Mr Donebus said the decision to take the application to a vote was a frustrating and confusing one, as he believed the number of submissions opposing the development did not meet the required number to flag the application. Mr Donebus said the application also required an extended public exhibition period for reasons unknown to him.
“Unfortunately, for some reason, the general manager has taken the tack that this development is controversial,” he said.
“Council is required to take it to a full council meeting if they have more than 10 objections. Now they only received nine, and two of them were identical in wording, and all of them were very similar.
“Council seems to have taken the view that every time one of these development applications go up it must go to a to a full council meeting.
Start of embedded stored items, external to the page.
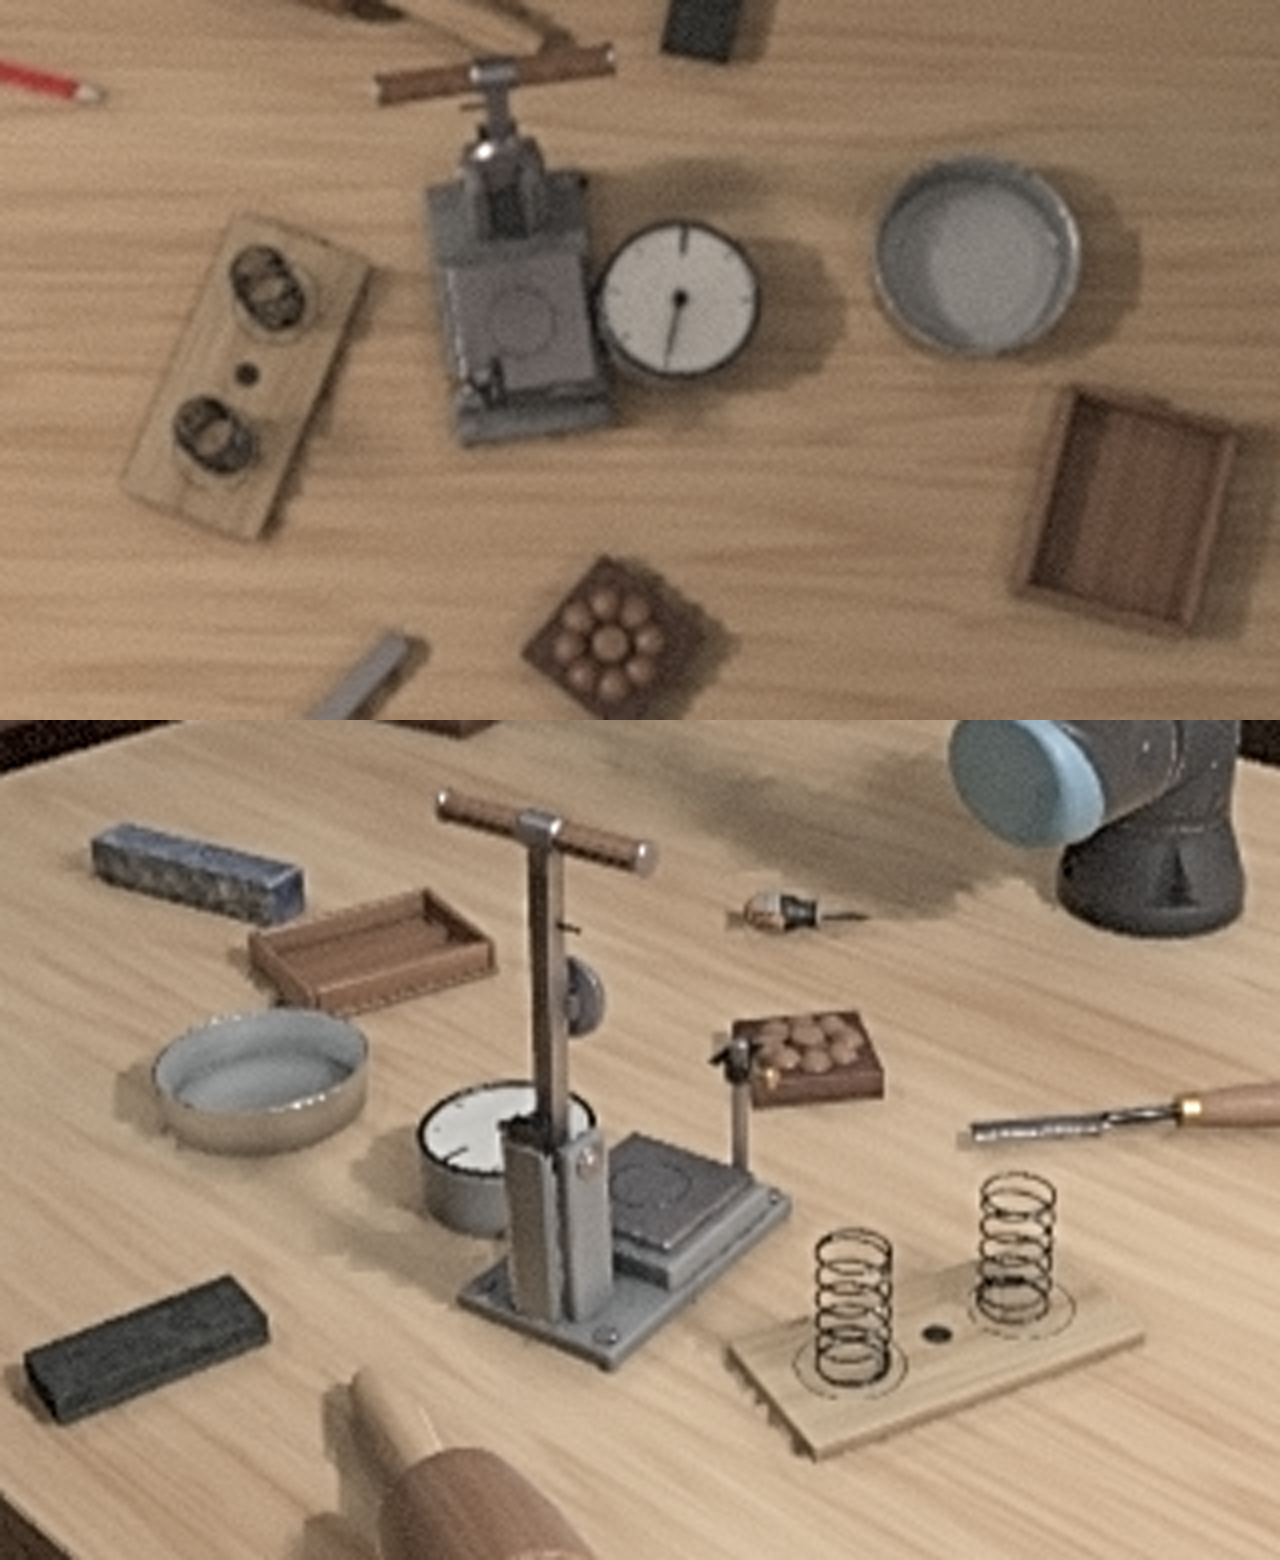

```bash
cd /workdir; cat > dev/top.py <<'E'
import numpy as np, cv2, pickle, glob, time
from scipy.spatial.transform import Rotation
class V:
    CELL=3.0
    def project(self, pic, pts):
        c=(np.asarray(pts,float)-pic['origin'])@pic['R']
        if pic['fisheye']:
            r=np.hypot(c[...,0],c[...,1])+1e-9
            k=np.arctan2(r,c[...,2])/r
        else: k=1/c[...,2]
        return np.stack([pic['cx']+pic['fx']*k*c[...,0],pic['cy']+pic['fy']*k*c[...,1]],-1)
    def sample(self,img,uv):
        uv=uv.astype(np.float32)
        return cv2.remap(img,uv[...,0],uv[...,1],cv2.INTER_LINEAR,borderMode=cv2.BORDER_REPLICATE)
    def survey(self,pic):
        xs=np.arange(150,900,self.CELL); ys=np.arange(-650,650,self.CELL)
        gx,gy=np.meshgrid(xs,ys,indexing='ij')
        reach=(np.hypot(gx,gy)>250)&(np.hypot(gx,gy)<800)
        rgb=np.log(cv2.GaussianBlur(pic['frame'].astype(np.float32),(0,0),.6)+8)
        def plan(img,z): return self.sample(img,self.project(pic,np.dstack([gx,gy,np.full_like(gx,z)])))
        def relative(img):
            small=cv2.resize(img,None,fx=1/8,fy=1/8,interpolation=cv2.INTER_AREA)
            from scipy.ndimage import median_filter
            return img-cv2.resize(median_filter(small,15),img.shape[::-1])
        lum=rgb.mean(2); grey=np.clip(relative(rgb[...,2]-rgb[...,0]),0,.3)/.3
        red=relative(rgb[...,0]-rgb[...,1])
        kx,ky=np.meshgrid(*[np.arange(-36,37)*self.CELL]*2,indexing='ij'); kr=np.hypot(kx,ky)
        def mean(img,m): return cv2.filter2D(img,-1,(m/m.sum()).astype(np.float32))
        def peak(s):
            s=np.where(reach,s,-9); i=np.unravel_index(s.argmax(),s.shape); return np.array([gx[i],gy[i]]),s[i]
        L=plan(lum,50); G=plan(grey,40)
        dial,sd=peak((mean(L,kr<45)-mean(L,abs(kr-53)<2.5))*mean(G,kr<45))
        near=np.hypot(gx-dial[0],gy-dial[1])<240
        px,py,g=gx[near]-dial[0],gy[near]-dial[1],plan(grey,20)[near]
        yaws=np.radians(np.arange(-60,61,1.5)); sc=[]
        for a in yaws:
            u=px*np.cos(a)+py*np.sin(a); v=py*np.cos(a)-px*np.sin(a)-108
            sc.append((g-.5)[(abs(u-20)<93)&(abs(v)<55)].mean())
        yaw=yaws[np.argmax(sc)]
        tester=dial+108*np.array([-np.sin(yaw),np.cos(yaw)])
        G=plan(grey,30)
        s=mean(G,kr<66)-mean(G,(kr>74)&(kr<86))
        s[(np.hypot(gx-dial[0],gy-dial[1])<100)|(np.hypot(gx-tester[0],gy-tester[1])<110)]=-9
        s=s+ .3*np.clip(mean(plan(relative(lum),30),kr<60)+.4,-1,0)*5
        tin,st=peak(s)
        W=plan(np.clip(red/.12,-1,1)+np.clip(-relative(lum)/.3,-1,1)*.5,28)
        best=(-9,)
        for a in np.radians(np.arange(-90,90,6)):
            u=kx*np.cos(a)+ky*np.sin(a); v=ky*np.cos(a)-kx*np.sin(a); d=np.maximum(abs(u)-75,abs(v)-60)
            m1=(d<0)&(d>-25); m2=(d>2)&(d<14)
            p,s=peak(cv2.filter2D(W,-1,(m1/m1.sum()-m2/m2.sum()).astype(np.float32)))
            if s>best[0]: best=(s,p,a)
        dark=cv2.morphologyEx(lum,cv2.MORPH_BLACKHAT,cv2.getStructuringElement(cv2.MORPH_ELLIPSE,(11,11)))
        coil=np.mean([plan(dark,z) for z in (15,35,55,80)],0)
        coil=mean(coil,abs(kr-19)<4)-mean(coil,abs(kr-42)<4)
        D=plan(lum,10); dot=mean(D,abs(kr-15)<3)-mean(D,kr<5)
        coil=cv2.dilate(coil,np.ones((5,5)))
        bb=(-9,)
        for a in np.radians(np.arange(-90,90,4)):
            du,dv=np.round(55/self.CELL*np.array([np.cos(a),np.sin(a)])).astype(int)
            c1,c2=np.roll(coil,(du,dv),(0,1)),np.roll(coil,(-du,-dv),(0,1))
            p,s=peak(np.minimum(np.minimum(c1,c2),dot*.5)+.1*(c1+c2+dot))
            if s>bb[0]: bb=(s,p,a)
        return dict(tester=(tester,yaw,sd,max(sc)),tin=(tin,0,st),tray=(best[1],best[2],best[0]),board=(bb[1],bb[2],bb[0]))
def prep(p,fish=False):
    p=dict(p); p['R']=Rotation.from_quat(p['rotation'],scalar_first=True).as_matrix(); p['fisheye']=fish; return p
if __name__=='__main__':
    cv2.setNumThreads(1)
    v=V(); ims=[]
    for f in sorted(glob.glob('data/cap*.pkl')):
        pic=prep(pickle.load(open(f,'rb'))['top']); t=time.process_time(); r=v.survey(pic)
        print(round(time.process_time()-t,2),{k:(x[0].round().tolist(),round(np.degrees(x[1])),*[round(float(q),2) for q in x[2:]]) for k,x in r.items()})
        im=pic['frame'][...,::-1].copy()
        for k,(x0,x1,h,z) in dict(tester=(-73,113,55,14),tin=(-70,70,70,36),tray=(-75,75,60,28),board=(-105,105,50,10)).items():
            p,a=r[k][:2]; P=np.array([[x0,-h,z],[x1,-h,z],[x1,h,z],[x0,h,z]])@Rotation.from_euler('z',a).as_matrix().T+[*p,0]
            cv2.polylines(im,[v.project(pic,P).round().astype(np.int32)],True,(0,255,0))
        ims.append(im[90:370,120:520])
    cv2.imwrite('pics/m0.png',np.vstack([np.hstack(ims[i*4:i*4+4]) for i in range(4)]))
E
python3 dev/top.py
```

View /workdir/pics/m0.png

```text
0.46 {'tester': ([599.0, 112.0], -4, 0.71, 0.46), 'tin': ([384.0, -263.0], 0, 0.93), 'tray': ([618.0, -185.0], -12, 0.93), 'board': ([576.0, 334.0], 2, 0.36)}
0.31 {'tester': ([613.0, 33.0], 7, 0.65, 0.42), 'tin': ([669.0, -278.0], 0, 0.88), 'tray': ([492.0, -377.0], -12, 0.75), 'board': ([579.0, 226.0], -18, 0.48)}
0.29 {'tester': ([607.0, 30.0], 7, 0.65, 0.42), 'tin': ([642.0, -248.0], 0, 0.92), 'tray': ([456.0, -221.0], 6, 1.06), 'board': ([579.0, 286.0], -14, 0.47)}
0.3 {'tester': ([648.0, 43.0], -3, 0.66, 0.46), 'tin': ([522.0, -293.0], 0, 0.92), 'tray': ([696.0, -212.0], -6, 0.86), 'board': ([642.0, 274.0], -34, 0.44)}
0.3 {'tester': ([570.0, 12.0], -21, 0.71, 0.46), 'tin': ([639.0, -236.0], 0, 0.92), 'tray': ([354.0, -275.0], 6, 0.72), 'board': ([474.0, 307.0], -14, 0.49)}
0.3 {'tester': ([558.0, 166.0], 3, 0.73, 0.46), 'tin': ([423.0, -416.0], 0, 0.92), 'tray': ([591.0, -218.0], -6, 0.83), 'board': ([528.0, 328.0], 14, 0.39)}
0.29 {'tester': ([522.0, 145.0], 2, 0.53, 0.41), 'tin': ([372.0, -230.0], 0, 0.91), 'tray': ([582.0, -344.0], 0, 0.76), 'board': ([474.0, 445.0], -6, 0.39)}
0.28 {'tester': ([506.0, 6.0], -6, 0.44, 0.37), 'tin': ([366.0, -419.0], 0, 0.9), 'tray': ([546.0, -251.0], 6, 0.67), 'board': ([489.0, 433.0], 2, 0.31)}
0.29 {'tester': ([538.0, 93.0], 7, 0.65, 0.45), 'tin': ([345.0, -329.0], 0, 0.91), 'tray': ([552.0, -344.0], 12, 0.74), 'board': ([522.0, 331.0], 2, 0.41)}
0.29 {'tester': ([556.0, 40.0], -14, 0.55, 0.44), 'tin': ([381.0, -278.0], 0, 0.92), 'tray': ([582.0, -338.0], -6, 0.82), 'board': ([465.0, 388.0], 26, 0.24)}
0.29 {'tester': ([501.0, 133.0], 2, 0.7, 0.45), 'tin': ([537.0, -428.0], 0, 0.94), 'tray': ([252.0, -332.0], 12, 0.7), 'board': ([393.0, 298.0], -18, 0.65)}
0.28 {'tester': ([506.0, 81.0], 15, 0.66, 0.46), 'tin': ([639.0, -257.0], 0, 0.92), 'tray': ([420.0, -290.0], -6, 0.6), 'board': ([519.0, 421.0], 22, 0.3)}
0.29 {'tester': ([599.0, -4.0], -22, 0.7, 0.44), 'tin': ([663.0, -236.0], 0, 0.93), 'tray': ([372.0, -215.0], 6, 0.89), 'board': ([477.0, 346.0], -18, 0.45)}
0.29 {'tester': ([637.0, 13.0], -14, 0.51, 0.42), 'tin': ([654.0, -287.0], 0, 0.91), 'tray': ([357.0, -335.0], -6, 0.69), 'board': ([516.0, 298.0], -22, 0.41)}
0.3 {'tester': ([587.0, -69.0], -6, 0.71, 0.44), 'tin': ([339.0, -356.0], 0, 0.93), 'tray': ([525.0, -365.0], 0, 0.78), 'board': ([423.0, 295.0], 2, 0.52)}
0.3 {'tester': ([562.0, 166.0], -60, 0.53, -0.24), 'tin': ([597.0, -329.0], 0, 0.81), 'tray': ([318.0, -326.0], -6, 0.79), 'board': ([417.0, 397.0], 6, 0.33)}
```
So again, it just makes the process longer and a little more convoluted.”
According to the WWCC business papers for the 23 July meeting, 10 submissions were made with nine raising concerns about the reduced number of parking spaces in the revised plan. A WWCC spokesperson confirmed that a total of 10 submissions, for and against, is required to bring the matter before council.
Under the Wagga Wagga Development Control Plan 2010, the new development is required to have a minimum of 170 spaces, well below the 316 planned under the new modification.
WWCC general manager Peter Thompson said council had no concerns about the number of parking spaces as the planned number was more than 140 above the requirement.
“There’s absolutely no concern from our perspective about them reducing the number of car parks for this particular development because they are way in excess of what they need to provide,” he said.
“What the developer uses the additional car parks at that building for is entirely a matter for the developer because they’re building them for their own purposes rather than a requirement of counts as a condition of consent.”
Now that the development application has been approved, Mr Donebus believes the new multilevel office will begin construction in the coming months and be completed in late 2025.